American software engineer

Roger S. Pressman is an American software engineer, author and consultant, and President of R.S. Pressman & Associates. He is also Founder and Director of Engineering for EVANNEX, a company that sells parts and accessories for electric vehicles.

He received a BSE from the University of Connecticut, an MS from the University of Bridgeport and a PhD from the University of Connecticut. He has over 40 years of experience working as a software engineer, a manager, a professor, an author, and a consultant, focusing on software engineering issues. He has been on the Editorial Boards of IEEE Software and The Cutter IT Journal. He is a member of the IEEE and Tau Beta Pi. Pressman has designed and developed products that are used worldwide for software engineering training and process improvement.

As an entrepreneur, Pressman founded EVANNEX, a company specializing in aftermarket accessories for electric vehicles with a strong emphasis of Tesla Model S, Model X, Model 3, Model Y and CyberTruck. Since the founding of EVANNEX in 2013, Pressman has designed and developed a variety of custom aftermarket products for Tesla vehicles that are manufactured at EVANNEX's Florida location.

== Publications ==
Roger Pressman has authored papers, articles and books on technical and management subjects.
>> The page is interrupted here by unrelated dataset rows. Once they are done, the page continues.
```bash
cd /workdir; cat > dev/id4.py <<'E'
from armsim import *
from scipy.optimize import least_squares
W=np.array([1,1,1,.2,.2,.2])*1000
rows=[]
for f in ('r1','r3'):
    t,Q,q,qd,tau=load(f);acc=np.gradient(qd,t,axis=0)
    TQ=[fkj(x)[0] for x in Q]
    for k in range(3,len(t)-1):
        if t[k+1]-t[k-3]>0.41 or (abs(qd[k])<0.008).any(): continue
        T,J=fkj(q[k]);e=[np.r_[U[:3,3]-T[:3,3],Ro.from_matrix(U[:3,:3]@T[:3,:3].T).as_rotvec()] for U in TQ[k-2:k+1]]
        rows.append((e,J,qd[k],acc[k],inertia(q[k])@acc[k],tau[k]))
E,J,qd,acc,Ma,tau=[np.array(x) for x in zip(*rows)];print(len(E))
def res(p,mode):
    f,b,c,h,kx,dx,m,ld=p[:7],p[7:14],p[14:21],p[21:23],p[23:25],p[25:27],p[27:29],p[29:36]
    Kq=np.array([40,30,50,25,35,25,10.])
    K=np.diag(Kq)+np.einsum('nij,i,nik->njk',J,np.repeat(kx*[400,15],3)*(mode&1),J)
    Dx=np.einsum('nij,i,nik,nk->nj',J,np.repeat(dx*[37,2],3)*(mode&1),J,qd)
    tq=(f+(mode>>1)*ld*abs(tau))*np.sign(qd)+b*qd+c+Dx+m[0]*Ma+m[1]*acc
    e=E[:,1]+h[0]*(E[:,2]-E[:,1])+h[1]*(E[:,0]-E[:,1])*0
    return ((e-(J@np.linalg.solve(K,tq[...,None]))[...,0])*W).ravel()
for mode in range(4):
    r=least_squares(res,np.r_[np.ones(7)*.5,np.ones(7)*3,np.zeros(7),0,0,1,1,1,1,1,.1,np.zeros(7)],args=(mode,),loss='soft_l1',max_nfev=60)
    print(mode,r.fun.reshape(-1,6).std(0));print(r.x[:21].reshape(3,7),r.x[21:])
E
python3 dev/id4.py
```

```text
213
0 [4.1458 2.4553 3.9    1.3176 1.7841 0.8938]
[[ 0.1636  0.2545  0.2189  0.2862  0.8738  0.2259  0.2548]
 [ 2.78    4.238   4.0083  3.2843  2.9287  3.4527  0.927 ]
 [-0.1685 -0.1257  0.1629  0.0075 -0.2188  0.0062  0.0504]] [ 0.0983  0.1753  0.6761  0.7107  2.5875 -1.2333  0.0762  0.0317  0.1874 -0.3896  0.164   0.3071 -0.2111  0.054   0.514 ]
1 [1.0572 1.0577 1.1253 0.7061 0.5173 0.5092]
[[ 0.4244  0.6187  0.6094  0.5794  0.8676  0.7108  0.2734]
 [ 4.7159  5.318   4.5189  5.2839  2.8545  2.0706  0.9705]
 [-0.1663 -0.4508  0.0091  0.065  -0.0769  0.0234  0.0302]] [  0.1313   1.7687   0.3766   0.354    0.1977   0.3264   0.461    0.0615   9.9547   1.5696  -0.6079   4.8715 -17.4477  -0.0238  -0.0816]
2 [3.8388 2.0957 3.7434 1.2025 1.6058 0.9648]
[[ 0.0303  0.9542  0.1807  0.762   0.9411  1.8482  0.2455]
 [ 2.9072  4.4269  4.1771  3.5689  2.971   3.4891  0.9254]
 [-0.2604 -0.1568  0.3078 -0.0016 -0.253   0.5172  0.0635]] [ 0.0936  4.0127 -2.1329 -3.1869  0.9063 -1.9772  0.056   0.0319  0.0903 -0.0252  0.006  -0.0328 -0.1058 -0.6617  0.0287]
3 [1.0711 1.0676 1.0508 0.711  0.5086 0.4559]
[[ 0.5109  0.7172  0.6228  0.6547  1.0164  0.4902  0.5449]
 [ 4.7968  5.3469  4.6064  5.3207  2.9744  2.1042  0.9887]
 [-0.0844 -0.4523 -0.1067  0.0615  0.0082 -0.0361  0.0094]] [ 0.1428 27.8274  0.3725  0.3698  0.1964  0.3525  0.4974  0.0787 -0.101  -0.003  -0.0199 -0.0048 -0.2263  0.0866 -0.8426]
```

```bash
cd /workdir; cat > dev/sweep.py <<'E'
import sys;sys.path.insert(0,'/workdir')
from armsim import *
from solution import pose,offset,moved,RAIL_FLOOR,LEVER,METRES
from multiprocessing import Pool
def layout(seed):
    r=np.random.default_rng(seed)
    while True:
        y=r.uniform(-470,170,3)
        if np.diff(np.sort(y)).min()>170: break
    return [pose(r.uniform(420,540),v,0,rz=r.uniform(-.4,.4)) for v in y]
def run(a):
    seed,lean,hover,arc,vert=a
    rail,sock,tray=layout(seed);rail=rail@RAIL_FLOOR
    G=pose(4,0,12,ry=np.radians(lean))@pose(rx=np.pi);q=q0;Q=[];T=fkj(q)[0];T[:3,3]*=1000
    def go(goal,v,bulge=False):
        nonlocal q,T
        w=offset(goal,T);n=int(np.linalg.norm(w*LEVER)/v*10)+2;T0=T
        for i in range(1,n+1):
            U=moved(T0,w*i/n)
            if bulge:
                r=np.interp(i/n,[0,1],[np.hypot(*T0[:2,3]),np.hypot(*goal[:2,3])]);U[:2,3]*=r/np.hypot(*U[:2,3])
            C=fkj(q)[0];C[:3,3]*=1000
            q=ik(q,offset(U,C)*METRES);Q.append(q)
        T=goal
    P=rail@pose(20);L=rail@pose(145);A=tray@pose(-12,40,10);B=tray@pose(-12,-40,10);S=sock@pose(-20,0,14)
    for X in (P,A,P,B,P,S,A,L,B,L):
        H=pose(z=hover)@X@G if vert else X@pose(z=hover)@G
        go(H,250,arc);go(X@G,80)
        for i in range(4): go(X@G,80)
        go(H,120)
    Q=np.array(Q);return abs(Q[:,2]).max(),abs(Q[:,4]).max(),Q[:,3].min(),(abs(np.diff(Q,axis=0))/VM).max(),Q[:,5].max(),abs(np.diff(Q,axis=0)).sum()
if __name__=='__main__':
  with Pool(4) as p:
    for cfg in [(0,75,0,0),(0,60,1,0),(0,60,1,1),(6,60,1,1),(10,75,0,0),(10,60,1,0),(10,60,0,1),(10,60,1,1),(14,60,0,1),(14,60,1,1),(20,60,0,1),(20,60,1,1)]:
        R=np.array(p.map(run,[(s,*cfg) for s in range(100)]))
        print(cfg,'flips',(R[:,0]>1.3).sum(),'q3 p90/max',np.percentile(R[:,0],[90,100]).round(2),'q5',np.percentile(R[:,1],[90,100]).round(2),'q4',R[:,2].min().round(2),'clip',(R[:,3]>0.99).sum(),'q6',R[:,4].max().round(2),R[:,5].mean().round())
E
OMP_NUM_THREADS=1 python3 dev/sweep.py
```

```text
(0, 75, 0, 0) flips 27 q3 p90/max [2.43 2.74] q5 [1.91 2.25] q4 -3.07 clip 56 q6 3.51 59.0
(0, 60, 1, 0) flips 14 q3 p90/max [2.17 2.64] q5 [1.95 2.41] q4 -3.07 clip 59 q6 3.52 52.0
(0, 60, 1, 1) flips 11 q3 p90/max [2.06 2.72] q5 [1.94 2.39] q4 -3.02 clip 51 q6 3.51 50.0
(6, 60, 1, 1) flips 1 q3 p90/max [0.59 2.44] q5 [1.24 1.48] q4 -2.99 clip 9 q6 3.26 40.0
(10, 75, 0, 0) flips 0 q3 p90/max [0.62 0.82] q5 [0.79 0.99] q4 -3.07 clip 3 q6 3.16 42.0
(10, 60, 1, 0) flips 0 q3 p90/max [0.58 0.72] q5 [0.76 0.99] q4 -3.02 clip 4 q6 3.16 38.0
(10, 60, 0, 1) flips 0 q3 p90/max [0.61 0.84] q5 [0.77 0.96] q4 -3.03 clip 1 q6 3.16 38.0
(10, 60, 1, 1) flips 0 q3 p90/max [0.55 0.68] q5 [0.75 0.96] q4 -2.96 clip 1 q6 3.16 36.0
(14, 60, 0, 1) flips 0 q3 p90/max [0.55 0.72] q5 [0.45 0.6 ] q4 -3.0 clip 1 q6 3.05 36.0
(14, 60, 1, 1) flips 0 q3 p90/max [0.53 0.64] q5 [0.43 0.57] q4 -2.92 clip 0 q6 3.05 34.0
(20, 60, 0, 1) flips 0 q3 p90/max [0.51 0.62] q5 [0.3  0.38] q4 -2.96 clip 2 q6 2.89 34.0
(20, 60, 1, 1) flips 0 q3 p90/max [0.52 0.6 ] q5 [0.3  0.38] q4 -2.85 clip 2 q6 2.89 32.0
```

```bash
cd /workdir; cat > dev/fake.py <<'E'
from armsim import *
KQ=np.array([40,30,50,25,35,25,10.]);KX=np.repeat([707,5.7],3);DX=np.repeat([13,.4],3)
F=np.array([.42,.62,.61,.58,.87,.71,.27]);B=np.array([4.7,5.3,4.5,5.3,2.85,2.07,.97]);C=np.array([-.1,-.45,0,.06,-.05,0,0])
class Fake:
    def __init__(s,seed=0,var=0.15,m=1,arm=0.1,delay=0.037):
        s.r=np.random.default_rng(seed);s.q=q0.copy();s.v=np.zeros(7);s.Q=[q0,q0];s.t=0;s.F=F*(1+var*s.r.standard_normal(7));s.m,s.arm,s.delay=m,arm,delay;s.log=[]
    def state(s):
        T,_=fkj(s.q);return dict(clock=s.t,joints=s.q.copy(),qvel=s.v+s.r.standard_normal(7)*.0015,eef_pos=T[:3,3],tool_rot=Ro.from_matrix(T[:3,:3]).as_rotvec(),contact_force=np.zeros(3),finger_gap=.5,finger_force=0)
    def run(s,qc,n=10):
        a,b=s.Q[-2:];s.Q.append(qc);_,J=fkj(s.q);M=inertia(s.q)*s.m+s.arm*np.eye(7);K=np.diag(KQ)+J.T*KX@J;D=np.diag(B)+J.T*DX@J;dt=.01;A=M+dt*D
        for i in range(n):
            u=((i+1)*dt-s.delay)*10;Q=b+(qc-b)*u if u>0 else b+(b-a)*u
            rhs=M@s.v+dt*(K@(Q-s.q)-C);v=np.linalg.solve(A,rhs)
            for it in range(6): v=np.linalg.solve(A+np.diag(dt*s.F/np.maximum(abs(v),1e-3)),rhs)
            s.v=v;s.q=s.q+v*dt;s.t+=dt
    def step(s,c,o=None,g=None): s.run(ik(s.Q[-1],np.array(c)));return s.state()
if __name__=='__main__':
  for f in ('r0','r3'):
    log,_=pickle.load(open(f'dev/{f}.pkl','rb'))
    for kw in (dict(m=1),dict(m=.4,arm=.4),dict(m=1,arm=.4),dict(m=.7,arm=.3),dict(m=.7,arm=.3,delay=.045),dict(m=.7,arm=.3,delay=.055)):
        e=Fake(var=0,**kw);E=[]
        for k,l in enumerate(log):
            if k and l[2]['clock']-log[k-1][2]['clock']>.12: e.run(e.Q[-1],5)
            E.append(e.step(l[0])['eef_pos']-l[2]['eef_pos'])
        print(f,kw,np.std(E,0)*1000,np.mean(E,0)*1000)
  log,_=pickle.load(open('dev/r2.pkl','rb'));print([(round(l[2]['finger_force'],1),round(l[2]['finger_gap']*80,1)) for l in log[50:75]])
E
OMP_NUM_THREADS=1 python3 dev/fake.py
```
His books include:
- 1977. Numerical control and computer-aided manufacturing
- 1982. Software engineering : a practitioner's approach (first edition)
- 1988. Making software engineering happen : a guide for instituting the technology.
- 1988. Software engineering : a beginner's guide.
- 1989. Software engineering : a practitioner's approach (second edition)
- 1991. Software shock : the danger & the opportunity
- 1993. A Manager's Guide to Software Engineering
- 2009. Web engineering : a practitioner's approach
- 2010. The Aymara Bridge (a novel)
- 2011. The Puppeteer (a novel)
- 2017. Getting Ready for Model 3
- 2020. Software engineering : a practitioner's approach (ninth edition)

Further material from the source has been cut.